The Collective Agreement prescribes that the minimal rate of contributions towards pension shall increase, such that the employee’s contribution towards the life insurance and pension component shall ultimately be no less than 6%, and the employer’s contribution towards the life insurance and pension component shall ultimately be no less than 6.5% (the current contribution rates are 5.5% and 6% respectively), and this shall be applied in two stages:

  • On July 1, 2016, the employee’s contributions shall increase to 5.75% and the employer’s contributions shall increase to 6.25%;
  • On January 1, 2017, the employee’s contributions shall increase to 6% and the employer’s contributions shall increase to 6.5%.

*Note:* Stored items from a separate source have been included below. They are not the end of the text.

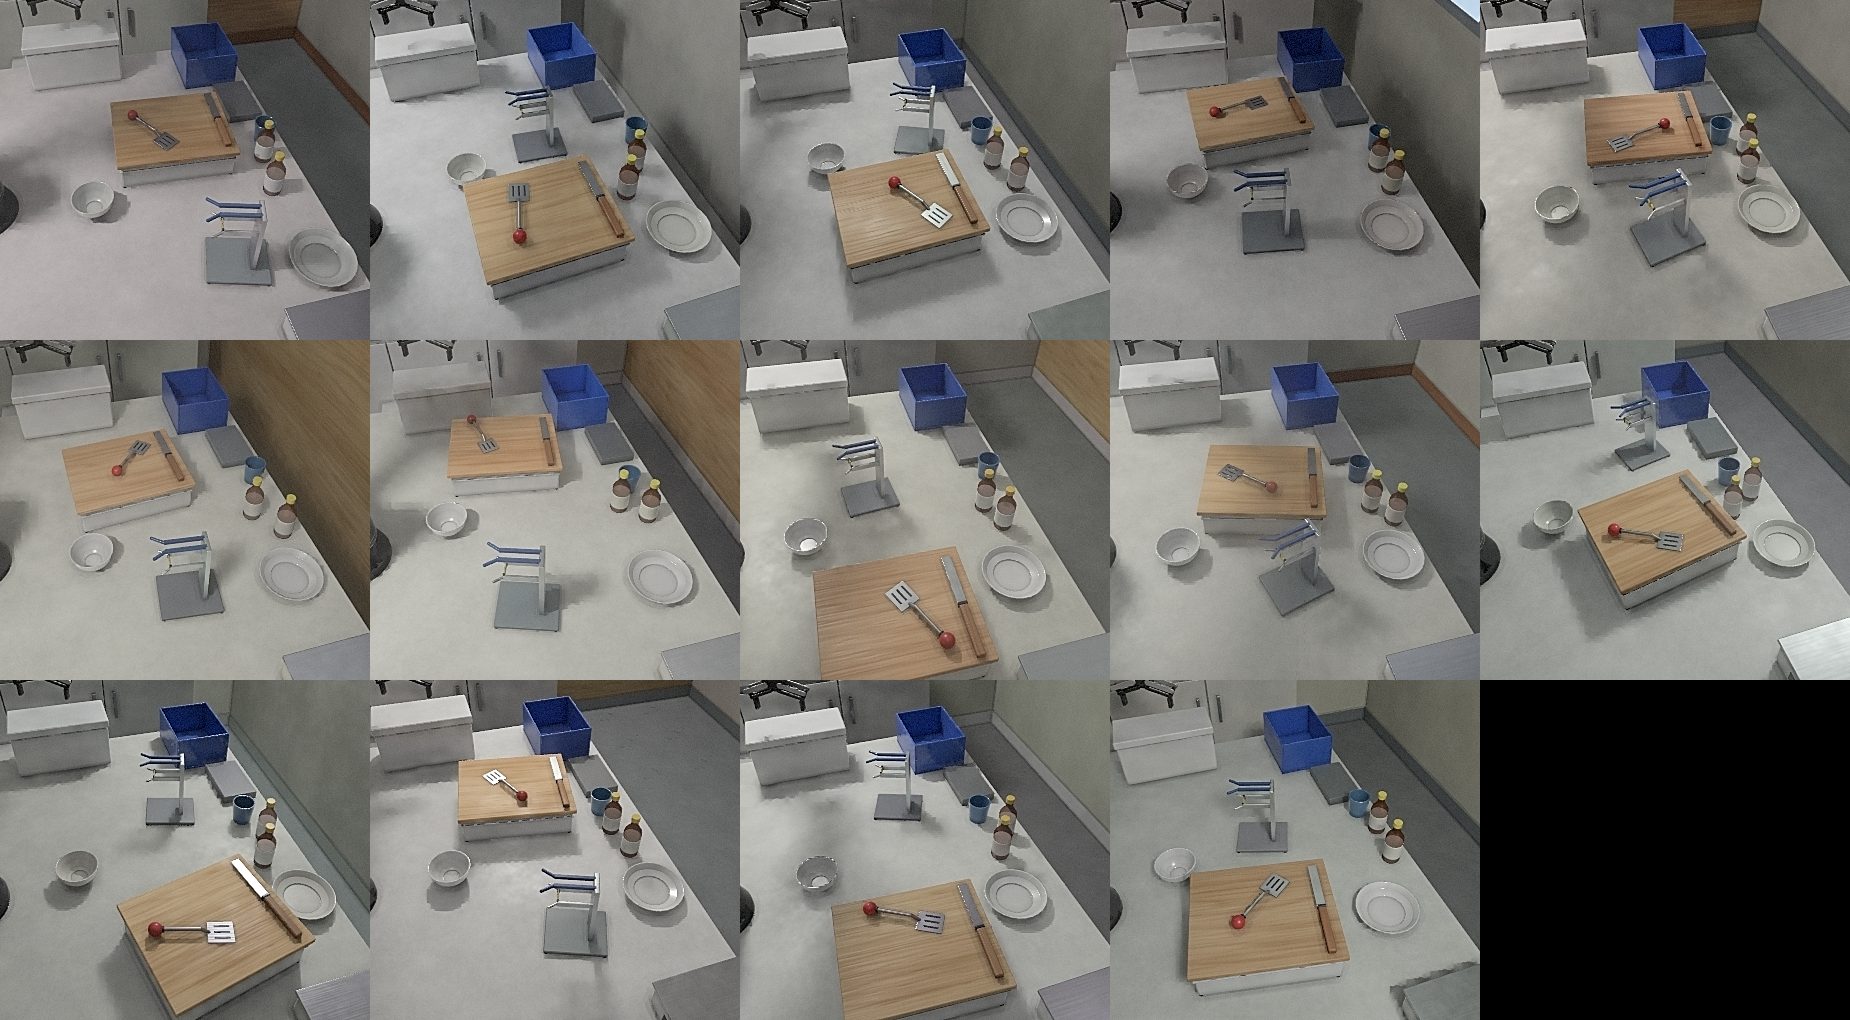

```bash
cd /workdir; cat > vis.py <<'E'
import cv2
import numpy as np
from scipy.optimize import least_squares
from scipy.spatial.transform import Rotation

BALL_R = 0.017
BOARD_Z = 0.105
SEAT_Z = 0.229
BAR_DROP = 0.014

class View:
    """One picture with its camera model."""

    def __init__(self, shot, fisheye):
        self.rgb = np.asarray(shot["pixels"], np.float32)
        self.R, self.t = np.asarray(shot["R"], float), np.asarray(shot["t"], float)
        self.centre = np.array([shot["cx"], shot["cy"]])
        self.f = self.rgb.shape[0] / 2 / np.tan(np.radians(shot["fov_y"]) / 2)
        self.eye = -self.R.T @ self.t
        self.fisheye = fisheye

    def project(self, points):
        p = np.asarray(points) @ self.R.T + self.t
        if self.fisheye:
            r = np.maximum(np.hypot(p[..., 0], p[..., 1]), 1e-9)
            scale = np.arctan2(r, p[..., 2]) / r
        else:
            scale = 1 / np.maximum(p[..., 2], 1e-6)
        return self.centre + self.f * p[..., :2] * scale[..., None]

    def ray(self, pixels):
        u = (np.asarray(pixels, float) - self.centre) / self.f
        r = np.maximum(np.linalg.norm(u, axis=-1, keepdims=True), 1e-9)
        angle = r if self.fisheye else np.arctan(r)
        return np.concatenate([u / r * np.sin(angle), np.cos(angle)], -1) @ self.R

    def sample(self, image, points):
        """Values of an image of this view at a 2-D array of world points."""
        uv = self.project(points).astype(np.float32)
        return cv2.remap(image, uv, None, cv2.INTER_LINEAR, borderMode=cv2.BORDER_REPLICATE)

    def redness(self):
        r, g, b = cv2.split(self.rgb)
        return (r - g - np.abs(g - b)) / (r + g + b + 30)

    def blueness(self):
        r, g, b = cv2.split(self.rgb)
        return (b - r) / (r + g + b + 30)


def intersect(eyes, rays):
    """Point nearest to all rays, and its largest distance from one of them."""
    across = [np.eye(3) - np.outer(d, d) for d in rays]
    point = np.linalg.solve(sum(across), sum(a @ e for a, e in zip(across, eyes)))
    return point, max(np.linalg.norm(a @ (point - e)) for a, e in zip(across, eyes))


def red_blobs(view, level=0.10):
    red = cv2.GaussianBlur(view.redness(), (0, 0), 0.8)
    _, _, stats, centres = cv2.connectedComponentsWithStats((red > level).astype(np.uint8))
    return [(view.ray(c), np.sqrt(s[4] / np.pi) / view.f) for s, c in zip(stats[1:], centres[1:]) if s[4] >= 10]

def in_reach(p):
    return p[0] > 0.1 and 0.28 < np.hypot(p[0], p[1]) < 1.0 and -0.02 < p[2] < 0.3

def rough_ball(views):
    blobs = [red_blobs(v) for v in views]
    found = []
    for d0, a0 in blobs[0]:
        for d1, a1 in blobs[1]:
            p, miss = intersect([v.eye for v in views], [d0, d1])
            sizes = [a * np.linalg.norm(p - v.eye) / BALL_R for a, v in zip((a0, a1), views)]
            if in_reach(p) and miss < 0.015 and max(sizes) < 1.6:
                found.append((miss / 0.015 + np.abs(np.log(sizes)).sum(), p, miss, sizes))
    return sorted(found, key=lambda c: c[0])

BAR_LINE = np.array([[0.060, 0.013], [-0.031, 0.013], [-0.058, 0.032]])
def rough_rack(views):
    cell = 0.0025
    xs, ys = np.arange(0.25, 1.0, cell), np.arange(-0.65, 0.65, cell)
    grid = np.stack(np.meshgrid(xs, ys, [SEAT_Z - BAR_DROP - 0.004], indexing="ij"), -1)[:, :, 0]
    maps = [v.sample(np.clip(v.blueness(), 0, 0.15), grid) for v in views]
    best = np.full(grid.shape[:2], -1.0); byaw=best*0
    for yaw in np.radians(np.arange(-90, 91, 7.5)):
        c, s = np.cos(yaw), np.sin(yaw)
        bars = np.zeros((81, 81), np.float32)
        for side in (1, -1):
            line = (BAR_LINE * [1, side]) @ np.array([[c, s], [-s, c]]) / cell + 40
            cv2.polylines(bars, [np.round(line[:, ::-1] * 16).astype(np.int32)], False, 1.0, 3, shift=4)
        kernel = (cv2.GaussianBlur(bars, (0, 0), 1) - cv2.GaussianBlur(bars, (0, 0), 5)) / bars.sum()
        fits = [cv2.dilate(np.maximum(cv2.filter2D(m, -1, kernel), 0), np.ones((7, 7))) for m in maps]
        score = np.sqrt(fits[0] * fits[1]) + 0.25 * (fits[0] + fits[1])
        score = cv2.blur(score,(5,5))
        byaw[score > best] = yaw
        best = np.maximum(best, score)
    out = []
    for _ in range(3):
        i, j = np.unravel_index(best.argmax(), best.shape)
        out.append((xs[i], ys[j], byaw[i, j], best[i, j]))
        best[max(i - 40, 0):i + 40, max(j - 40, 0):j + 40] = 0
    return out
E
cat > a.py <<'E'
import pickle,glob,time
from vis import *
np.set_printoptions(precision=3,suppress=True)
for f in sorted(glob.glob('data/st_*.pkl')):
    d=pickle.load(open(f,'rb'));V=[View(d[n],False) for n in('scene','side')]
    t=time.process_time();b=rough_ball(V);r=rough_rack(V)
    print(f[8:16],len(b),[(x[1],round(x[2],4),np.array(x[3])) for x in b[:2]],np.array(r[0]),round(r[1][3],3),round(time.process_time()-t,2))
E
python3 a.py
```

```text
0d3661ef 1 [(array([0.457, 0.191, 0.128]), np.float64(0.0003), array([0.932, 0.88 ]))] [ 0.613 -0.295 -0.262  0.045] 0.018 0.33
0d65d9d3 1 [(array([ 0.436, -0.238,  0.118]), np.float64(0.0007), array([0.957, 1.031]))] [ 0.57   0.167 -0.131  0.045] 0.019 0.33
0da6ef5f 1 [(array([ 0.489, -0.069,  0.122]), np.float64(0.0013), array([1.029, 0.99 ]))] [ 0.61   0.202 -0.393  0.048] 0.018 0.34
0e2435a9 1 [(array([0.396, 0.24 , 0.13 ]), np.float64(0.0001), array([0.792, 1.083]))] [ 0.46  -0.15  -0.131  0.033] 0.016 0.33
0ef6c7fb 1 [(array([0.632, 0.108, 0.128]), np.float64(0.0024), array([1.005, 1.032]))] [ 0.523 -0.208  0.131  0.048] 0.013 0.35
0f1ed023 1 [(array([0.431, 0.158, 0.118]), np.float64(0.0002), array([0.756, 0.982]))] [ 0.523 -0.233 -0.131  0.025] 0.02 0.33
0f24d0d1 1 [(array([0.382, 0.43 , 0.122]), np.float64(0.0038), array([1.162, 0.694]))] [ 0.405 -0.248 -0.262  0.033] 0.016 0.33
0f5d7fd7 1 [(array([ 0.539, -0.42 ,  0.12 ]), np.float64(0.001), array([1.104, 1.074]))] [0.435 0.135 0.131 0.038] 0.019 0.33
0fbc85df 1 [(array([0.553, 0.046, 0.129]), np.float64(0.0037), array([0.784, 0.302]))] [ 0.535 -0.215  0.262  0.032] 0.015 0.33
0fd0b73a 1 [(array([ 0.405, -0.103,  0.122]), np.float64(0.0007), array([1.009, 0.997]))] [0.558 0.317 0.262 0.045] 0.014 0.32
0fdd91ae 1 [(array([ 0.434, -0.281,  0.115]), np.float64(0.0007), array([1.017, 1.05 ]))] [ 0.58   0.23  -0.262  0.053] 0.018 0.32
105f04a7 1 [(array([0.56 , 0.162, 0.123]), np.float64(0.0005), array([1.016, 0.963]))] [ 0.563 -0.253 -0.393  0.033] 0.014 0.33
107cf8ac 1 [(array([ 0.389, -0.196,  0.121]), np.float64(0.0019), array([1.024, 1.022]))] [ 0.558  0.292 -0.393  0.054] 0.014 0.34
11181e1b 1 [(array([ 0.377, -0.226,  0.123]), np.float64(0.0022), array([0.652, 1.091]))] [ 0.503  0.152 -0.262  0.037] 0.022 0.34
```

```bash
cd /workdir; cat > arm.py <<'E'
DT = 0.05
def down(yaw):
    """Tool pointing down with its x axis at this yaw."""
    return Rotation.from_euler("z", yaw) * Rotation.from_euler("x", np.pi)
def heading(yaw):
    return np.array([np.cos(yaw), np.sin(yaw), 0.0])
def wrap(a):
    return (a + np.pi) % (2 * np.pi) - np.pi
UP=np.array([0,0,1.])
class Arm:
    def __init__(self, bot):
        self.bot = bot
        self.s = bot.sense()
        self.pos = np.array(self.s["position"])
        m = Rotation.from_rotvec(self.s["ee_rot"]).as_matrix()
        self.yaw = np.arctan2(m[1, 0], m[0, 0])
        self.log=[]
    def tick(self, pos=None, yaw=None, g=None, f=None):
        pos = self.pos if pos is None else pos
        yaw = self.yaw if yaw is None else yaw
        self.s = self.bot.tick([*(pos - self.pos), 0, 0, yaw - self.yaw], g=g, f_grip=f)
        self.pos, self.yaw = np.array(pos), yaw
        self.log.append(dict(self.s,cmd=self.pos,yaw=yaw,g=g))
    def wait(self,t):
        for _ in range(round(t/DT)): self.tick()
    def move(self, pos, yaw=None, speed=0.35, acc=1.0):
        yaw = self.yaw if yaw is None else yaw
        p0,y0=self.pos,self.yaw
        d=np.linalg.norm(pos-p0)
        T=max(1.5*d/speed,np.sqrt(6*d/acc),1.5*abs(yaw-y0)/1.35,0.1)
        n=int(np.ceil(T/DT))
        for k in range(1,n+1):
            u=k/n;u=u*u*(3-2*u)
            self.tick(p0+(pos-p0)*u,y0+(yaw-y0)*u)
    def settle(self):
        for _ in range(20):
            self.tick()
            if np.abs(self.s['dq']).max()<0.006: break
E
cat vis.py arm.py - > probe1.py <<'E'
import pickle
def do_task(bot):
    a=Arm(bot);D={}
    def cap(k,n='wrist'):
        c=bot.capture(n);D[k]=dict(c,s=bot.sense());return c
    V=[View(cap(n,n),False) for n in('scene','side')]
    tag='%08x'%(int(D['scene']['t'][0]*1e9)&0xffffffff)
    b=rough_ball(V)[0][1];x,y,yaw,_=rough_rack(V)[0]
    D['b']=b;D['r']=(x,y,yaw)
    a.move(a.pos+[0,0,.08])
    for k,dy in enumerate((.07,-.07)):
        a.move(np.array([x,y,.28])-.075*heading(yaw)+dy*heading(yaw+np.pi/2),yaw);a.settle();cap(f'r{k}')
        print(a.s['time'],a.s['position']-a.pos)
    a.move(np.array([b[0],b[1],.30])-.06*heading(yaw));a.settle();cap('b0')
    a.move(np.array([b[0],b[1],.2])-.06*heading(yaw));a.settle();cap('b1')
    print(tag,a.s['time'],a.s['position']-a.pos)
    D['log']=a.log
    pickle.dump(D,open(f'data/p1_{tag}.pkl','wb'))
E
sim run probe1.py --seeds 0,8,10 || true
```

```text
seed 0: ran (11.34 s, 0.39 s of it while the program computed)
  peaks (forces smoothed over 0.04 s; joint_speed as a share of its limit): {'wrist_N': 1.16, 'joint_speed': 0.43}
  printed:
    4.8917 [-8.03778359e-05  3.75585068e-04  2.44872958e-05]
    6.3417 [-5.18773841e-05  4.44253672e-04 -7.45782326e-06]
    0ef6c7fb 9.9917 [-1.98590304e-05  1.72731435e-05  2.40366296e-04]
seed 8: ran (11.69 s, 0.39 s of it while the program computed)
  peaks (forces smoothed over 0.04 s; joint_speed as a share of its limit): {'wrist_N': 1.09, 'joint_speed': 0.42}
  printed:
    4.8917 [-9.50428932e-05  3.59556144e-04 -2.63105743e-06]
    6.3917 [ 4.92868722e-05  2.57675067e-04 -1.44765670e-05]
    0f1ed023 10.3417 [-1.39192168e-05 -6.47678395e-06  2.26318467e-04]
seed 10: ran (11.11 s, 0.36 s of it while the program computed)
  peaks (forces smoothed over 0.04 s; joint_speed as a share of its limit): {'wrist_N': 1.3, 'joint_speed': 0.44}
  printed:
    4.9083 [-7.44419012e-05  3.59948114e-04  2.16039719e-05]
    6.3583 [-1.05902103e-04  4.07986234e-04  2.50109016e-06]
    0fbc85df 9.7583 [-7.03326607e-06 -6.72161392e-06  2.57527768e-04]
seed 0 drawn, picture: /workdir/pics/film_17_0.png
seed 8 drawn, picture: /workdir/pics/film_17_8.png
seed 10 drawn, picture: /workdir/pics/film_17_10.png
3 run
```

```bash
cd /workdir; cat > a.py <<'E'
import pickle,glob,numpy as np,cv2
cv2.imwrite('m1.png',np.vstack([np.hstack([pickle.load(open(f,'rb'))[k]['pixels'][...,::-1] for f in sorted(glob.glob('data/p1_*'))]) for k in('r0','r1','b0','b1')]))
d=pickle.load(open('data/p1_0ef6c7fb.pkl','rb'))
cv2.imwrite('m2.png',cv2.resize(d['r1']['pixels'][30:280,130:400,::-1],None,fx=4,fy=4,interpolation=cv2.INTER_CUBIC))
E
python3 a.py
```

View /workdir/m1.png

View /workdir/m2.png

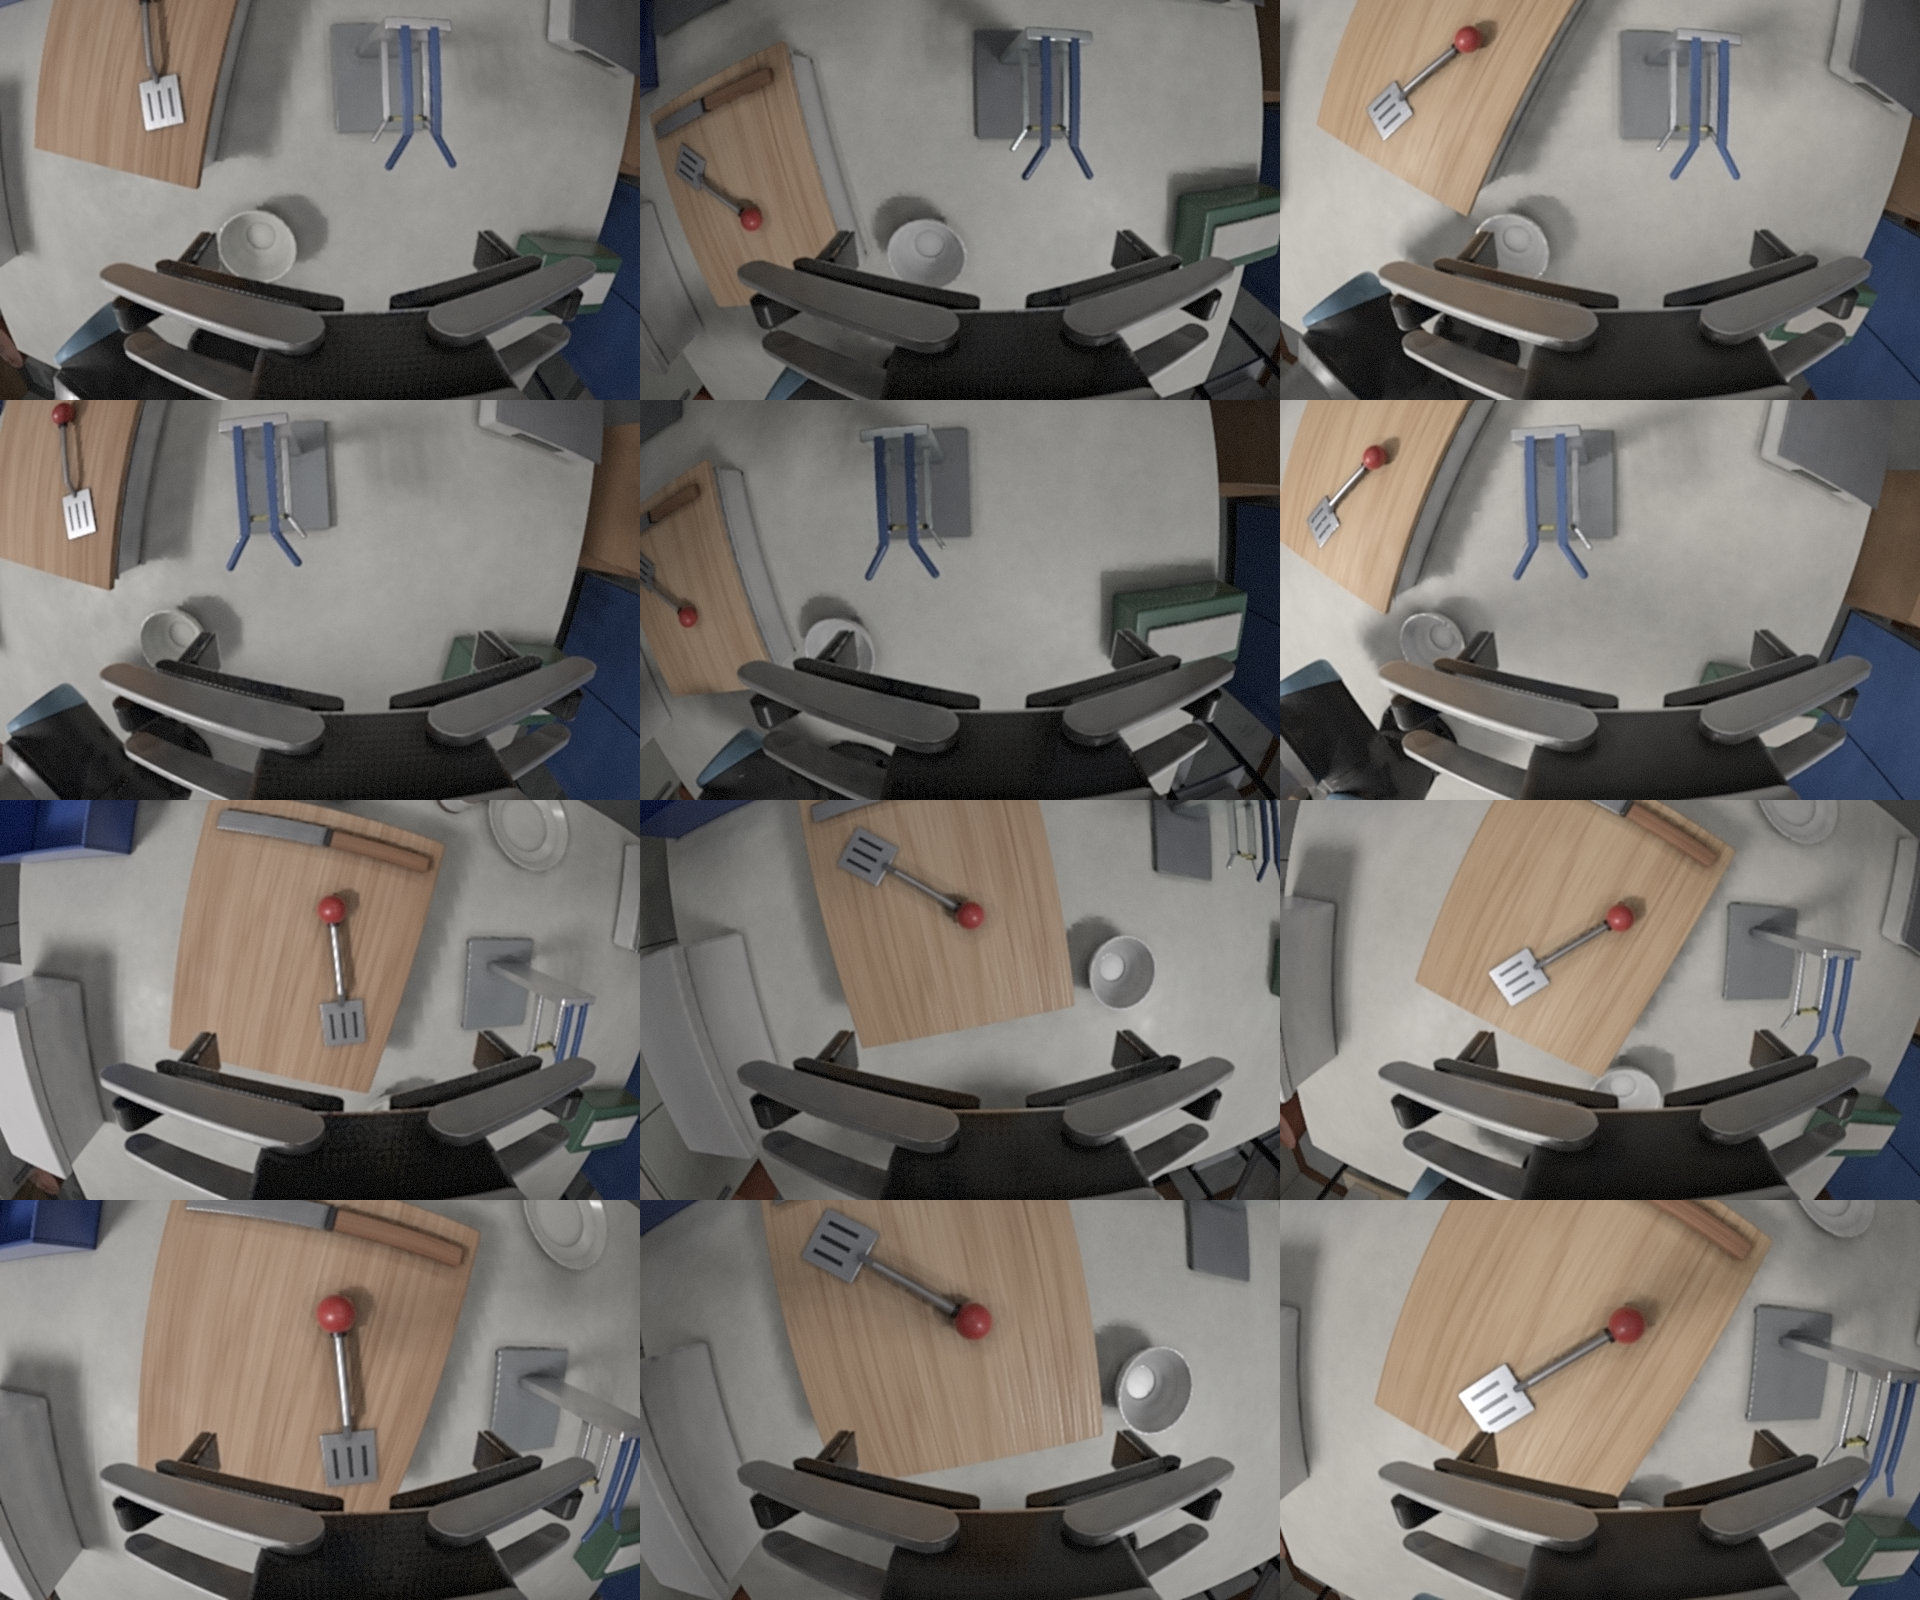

The Collective Agreement further prescribes that the employer’s payment to an insurance fund/provident fund that is not a pension fund includes payment for disability coverage at such rate that guarantees 75% of the employee’s determining salary, with at least 5% of the employer’s total payment being allocated towards life insurance and pension. To the extent an increase of costs is necessary due to a disability policy (such that the employer’s total contributions towards such components shall exceed 6.25% or 6.5%, as applicable), the employer’s total payment towards disability insurance and towards the life insurance and pension component – shall not in any event exceed 7.5%.

Contributions Towards the Severance Payment Component

The Collective Agreement prescribes that the rate of the employer’s contributions towards the severance payment component in a pension fund/ insurance fund shall be as prescribed in the agreement by and between the employee and the employer, provided that it shall not in any event be less than 6%.

In the case of new employees, it was prescribed that the employer may determine that the rate of contributions towards severance payments be equal to the lowest rate of contributions customary in the pension fund, i.e. 6%, provided that a new employee with an existing policy shall not be adversely affected.

It is important to further note that until the Collective Agreement comes into effect, the wording of the General Approval Regarding Payments of Employers to Pension Funds and Insurance Funds Instead of Severance Pay pursuant to Section 14 of the Severance Pay Law, shall be amended in accordance with the provisions of the Collective Agreement, so that they shall comply with each other.

We shall issue a further update when the Collective Agreement takes effect. In light of the provisions of the Collective Agreement it is important to begin preparing for making changes in pension contributions in July, 2016.